Meditation workshops, run by the College’s 2,000-strong Spirituality
Special Interest Group, are overbooked. “It seems to be an indication of
the need for spiritual nourishment, something that College members are
not finding easily in the outside world,” says Dr Sarah Eagger, chair of
the Spirituality Group.

Dr Eagger, consultant psychiatrist at St Charles Hospital, London, said
her daily meditation practice was as important in her everyday work as
her medical training. “A strong spiritual practice really comes into its
own when you are faced with a very distressed patient, while also coping
with the pressures of working in teams under immense stress, and then
having to spend hours filling in forms that make you feel that you are
not trusted. I am stressed enough as it is. Without meditation practice
to keep a still space inside, I would be suffering burn-out.”
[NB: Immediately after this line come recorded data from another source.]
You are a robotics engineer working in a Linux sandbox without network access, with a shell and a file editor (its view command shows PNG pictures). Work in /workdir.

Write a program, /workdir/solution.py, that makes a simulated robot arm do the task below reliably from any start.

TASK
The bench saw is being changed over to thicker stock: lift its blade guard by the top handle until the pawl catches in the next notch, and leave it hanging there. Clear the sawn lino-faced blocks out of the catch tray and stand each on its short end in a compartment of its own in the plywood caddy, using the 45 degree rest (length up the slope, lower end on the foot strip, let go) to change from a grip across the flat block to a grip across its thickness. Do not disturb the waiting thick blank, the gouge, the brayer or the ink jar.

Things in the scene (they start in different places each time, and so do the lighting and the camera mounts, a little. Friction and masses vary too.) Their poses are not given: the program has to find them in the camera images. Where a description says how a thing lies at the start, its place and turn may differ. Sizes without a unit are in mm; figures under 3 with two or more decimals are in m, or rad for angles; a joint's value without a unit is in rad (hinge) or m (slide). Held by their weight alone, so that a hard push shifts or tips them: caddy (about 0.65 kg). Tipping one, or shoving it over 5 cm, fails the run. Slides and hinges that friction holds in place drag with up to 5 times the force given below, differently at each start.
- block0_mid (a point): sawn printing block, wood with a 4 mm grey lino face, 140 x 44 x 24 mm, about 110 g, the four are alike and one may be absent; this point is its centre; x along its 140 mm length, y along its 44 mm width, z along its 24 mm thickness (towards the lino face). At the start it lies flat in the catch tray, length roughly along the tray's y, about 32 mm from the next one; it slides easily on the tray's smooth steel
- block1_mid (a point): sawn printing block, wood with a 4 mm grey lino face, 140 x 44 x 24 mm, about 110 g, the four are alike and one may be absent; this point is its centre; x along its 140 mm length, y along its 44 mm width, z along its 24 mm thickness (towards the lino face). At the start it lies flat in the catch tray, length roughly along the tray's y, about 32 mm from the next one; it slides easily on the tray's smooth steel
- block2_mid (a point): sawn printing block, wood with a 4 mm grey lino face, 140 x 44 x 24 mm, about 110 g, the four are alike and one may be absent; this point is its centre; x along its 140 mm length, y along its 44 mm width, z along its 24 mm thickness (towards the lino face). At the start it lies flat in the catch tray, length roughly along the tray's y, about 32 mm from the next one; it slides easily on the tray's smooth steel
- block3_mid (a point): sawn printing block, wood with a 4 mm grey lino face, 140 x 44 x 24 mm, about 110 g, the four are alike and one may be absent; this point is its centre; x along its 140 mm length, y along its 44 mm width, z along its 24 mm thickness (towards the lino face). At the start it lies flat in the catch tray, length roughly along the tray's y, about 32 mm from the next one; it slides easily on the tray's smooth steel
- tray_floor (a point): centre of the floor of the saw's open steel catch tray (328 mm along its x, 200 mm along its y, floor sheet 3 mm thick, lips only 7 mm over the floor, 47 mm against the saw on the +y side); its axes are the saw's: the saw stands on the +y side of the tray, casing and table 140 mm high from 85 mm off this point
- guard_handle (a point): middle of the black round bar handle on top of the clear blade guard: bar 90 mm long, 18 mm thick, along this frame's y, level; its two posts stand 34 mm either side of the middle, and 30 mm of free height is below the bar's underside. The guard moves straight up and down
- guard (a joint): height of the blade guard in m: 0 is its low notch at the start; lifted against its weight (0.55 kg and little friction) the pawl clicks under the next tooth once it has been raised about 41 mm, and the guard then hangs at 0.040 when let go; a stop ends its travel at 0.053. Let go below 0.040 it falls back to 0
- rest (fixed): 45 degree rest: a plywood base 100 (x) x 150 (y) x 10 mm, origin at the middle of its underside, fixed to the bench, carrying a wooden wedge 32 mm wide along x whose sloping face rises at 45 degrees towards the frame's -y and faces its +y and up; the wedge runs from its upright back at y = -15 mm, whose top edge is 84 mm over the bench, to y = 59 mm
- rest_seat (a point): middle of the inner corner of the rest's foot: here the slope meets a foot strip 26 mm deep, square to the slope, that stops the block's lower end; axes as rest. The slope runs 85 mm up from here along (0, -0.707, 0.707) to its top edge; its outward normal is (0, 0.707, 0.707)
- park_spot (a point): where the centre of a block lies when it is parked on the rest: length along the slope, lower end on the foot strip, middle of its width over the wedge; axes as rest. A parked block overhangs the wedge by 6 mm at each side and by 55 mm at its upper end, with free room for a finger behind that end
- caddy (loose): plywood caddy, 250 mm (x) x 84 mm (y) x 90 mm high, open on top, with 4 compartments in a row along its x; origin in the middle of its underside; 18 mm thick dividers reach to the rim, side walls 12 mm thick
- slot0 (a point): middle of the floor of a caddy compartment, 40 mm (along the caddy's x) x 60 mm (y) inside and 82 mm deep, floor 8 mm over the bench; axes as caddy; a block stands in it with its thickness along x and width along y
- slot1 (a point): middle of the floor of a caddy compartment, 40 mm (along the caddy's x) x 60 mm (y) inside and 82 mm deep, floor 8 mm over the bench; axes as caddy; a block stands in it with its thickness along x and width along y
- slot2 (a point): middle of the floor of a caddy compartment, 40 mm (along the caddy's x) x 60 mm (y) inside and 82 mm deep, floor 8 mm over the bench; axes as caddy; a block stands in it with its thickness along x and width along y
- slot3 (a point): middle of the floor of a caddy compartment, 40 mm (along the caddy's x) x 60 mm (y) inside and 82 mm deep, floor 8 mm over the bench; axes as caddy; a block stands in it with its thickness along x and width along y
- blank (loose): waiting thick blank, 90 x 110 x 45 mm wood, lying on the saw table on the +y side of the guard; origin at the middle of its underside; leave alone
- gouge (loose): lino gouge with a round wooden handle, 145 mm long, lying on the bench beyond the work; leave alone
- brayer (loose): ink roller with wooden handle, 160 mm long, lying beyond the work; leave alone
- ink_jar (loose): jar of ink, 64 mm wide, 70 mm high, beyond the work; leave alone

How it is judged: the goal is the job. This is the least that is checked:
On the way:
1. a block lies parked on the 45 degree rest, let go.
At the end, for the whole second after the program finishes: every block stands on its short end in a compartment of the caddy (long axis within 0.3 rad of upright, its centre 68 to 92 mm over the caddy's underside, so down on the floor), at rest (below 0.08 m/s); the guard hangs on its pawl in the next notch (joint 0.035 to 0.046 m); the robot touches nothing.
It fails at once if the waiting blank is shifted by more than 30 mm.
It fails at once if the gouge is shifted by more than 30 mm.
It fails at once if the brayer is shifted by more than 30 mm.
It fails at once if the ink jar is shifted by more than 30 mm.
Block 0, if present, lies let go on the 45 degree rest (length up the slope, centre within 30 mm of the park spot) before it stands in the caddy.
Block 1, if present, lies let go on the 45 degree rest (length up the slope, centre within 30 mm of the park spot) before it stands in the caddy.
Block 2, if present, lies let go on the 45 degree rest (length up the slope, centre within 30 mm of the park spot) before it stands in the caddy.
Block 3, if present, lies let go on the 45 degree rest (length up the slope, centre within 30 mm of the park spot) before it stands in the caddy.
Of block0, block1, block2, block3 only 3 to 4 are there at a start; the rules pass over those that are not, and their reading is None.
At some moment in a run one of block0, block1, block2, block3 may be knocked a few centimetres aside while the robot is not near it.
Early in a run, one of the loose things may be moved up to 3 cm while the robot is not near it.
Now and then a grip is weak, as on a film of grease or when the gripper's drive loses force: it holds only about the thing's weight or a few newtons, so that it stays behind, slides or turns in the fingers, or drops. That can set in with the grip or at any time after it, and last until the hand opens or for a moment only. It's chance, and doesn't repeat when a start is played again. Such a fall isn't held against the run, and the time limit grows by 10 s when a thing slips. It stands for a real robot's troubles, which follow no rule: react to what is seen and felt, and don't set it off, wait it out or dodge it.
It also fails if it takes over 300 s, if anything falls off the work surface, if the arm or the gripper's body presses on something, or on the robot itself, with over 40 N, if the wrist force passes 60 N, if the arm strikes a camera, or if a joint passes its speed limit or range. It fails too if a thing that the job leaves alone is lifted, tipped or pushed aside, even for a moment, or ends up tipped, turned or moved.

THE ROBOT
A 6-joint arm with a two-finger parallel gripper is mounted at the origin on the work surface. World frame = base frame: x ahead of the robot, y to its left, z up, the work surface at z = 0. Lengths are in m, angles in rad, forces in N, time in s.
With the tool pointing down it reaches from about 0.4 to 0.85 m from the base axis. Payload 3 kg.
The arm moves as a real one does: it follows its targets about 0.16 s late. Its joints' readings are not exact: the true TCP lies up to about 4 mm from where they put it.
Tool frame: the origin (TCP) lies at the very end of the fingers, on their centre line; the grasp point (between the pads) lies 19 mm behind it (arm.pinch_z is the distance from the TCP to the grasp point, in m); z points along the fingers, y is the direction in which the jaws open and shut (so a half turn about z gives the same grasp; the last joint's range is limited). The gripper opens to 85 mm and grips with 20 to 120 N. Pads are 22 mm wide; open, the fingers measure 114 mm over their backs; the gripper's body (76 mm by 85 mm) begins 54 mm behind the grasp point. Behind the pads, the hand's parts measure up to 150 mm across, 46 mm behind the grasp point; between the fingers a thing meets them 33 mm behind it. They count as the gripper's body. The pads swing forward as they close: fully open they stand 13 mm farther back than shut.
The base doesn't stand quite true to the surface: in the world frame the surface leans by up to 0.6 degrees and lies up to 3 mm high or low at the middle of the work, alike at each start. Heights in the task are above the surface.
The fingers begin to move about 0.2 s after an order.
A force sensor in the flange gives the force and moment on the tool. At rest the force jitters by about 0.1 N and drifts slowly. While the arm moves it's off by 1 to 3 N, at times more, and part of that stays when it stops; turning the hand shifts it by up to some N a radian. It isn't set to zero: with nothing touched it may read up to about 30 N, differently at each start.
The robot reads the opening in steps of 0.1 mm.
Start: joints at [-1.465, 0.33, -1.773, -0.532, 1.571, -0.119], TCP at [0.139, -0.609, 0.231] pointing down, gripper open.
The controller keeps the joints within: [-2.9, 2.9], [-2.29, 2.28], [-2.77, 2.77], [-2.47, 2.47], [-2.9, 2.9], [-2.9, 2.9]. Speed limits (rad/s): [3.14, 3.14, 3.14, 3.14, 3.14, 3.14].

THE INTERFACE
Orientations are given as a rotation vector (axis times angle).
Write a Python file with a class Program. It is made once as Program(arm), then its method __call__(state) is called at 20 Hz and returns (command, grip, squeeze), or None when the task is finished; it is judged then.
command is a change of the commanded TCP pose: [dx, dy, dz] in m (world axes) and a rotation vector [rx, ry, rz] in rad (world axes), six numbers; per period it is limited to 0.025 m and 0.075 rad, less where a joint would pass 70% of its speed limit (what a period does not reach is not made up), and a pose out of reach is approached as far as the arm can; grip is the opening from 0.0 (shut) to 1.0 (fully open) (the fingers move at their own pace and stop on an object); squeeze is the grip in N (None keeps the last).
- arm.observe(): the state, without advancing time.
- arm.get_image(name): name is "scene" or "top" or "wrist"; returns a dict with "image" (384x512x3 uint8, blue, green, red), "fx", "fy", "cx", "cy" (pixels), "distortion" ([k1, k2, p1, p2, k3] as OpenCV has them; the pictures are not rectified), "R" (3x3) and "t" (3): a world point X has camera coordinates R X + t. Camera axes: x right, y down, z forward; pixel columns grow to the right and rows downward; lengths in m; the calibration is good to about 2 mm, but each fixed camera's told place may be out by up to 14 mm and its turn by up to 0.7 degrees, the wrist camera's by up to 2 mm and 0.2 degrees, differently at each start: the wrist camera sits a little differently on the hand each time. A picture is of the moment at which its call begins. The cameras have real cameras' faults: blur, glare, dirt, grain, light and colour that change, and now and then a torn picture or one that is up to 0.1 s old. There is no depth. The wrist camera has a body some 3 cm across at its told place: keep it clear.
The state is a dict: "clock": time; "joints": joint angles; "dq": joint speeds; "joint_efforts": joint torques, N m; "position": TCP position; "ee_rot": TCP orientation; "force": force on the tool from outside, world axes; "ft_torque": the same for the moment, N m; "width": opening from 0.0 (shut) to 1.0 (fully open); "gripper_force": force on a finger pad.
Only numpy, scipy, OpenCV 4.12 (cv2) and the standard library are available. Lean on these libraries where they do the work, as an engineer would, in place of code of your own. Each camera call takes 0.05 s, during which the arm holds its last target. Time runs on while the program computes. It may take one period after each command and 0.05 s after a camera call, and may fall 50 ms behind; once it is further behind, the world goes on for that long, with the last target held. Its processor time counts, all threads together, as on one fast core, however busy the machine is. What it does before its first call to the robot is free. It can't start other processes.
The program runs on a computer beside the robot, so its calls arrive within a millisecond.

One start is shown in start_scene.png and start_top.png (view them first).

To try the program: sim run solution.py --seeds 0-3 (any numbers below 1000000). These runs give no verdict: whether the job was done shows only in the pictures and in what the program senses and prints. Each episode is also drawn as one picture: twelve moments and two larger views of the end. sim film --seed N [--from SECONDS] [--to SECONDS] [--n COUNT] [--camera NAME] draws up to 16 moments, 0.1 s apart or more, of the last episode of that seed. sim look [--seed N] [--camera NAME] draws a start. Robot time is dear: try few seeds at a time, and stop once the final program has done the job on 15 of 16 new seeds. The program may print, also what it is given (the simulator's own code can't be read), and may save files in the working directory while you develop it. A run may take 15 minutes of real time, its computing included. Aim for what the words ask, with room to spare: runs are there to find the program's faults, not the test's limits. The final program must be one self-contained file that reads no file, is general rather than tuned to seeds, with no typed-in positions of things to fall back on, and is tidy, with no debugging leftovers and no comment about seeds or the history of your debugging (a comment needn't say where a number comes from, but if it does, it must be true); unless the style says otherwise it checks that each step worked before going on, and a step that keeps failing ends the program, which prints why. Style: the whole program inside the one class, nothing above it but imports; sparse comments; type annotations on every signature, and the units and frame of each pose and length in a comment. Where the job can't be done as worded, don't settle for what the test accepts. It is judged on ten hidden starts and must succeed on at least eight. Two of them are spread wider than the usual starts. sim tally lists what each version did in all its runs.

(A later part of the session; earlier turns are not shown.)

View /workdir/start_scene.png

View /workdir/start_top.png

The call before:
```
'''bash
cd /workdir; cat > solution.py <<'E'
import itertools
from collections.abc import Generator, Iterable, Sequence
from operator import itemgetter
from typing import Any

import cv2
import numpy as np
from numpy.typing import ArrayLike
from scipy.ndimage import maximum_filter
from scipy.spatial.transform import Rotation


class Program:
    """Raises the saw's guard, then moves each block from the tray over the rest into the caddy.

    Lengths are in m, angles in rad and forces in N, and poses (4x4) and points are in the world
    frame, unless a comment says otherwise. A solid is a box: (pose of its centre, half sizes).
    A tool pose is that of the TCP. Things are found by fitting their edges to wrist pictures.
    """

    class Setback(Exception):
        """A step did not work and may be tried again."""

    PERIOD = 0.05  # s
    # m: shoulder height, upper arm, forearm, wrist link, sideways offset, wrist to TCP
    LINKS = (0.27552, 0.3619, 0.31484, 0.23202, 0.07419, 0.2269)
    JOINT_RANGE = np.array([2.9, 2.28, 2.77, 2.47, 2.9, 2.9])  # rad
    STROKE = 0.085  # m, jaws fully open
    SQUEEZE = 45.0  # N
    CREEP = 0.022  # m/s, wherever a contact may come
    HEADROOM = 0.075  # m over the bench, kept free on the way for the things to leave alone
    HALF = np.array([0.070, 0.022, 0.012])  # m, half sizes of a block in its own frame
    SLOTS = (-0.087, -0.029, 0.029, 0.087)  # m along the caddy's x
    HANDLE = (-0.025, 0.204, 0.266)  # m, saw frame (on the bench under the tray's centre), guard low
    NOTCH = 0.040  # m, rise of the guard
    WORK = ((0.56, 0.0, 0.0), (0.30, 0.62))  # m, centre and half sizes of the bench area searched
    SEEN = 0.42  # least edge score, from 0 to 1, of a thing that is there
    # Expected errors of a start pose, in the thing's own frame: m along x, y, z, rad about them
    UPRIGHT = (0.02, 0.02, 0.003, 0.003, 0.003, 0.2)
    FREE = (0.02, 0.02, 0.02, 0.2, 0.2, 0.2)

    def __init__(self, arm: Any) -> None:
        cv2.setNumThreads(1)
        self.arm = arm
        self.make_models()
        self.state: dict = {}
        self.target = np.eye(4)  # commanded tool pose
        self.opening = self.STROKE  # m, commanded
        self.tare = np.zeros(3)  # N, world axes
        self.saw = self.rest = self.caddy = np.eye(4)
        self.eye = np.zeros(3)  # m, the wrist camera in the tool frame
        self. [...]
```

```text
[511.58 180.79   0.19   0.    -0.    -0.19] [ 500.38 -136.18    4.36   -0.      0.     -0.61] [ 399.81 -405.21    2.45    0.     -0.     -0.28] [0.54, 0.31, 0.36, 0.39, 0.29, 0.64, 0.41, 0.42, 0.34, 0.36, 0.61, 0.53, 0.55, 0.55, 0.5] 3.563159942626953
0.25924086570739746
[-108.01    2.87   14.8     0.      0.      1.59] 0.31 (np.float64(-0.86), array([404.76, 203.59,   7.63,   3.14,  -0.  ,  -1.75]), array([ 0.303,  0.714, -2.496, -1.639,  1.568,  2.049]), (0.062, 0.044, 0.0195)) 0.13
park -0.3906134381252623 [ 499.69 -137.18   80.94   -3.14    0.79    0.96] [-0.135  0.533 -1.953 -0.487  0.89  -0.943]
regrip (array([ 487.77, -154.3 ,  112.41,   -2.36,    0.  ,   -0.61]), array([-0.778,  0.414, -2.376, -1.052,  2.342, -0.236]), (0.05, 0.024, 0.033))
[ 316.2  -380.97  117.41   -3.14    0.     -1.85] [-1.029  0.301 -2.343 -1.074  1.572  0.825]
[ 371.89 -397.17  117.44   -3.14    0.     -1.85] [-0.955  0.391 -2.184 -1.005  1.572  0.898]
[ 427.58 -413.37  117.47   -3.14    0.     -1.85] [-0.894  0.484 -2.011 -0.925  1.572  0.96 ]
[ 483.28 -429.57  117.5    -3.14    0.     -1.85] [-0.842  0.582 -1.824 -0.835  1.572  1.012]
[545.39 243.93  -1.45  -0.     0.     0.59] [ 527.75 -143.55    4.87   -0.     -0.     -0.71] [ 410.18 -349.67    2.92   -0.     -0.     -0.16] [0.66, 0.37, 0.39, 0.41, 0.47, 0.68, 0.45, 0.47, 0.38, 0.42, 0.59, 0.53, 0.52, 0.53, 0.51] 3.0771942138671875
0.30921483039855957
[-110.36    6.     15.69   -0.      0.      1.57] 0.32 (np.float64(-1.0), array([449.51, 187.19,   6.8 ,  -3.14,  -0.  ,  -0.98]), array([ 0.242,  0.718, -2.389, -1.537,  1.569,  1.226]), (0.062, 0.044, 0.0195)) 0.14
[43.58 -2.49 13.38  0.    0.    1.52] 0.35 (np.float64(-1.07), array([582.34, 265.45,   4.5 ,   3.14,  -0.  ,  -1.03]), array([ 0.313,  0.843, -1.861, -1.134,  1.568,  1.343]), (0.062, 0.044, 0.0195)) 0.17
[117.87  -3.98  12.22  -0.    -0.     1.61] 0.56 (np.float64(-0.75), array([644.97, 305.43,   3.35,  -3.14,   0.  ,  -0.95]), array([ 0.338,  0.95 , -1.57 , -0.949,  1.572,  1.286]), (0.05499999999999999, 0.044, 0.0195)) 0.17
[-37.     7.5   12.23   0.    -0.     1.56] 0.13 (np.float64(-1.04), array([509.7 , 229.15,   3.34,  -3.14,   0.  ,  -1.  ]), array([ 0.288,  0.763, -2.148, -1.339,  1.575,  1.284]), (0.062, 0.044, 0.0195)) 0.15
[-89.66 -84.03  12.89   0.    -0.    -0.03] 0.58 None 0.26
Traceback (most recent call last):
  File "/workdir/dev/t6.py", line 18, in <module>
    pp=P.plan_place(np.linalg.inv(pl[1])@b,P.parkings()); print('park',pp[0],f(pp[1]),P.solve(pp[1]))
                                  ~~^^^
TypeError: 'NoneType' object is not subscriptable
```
Dr Andrew Powell, the founding chair of the Spirituality Group, said:
“There is a level of concern within the profession about being trapped
in a culture of measurement and box-ticking. The result is that it’s
becoming ever more difficult to practice psychiatry, to contain the
anxiety and concerns of our patients, to maintain a common humanity and
avoid getting caught up in an ‘us and them’ mentality.”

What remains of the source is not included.